Он вышел и, вернувшись, принес все, о чем говорил, из санок. Как человек привычный к этому делу, он подсел в кружок и совершенно сельским наречием, с разными прибаутками, потчевал пряничными петушками, раздаривал самым пригоженьким ленты, пуговицы на сарафаны, сережки со стеклами и тому подобные безделки, наливал парням водку и даже уговорил некоторых молодиц прихлебнуть сладкой наливки. Беседа зашумела как улей, глаза засверкали у молодцов, вольные выражения срывались с губ, и, слушая россказни незнакомца, нашептываемые им на ухо, красные девушки смеялись и уж гораздо ласковее, хотя исподлобья поглядывали на своих соседей. Чтобы довершить суматоху, он подошел к светцу, в котором воткнутая лучина роняла огарки свои в старую сковороду, стал поправлять ее и потушил, будто не нарочно. Минут десять возился он в темноте, вздувая огонь, и в это время звуки многих нескромных поцелуев раздавались кругом между всеобщим смехом. Когда вспыхнула опять лучина, все уже скромно сидели по местам; но незнакомец лукаво показал мне на румяные щеки красавиц. Скоро оказались тлетворные следствия его присутствия. Охмелевшие крестьяне стали спорить и ссориться между собою; крестьянки завистливым глазом смотрели на подруг, которым достались лучшие безделицы. Многие парни, в порыве ревности, упрекали своих любезных, что они чересчур ласково обходились с незнакомым гостем; некоторые мужья грозили уже своим половинам, что они докажут кулаком любовь свою за их перемигивания с другими; даже ребятишки на полатях дрались за орехи.
Сложив руки на груди, стоял чудный незнакомец у стенки и с довольною, но ироническою улыбкой смотрел на следы своих проказ.
– Вот люди! – сказал он мне тихо… но в двух этих словах было многое.
Я понял, что он хотел выразить: как в городах и селах, во всех состояниях и возрастах подобны пороки людские; они равняют бедных и богатых глупостью; различны погремушки, за которыми кидаются они, но ребячество одинаково.
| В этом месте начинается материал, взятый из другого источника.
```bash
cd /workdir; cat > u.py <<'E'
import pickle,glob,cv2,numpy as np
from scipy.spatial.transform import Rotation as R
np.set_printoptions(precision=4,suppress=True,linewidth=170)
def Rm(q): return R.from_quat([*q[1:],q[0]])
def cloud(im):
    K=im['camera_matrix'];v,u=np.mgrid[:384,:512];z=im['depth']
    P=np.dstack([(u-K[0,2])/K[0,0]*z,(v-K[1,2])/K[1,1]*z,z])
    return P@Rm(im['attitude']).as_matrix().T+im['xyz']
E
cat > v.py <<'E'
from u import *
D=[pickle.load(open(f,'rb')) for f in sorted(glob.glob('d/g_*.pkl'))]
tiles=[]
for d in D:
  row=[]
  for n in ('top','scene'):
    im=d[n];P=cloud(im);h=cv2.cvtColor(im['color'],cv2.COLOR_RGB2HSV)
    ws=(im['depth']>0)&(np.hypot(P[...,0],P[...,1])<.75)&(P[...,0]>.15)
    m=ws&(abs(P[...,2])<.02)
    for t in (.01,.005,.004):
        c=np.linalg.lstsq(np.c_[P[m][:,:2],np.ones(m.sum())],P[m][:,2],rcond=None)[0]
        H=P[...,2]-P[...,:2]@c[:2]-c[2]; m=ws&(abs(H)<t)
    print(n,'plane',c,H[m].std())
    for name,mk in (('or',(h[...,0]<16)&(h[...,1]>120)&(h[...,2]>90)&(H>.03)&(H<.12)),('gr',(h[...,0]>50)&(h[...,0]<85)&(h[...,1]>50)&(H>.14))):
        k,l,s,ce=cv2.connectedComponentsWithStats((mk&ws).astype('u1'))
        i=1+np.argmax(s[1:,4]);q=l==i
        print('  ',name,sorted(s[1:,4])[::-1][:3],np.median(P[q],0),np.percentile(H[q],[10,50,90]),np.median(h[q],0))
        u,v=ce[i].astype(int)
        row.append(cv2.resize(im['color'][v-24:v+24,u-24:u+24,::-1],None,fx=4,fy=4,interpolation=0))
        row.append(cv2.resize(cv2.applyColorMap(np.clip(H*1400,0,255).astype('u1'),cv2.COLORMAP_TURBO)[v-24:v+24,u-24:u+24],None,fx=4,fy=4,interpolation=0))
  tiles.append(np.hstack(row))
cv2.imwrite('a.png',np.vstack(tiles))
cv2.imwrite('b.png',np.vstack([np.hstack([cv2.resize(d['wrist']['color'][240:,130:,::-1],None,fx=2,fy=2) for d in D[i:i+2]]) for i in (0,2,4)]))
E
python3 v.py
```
То, по крайней мере, высказывал насмешливый взор и тон речей; так, по крайней мере, мне казалось.
Но мне скоро наскучил разговор этого безнравственного существа, и песни, и сельские игры; мысли пошли опять привычной стезей. Опершись рукою о стол, хмурен и рассеян, отвечал я на вопросы, глядел на окружающее, и невольный ропот вырывался из сердца, будто пресыщенного полынью. Незнакомец, взглянув на свои часы, сказал мне:
– Уж скоро десять часов.
Я был очень рад тому; я жаждал тишины и уединения.
В это время один из молодцов, с рыжими усами и открытого лица, вероятно, осмелевший после дарового ерофеича, подошел ко мне с поклоном.
– Что я тебя спрошаю, барин, – сказал он, – есть ли в тебе молодецкая отвага?
Я улыбнулся, взглянув на него: такой вопрос удивил меня очень.
– Когда бы кто-нибудь поумнее тебя сделал мне подобный вопрос, – отвечал я, – он бы унес ответ на боках своих.
– И, батюшка сударь, – возразил он, – будто я сомневаюсь, что ты с широкими своими плечами на дюжину пойдешь, не засучив рукавов; такая удаль в каждом русском молодце не диковинка. Дело не об людях, барин; я хотел бы знать, не боишься ли ты колдунов и чертовщины?
Смешно бы было разуверять его; напрасно уверять в моем неверии ко всему этому.
– Чертей я боюсь еще менее, чем людей! – был мой ответ.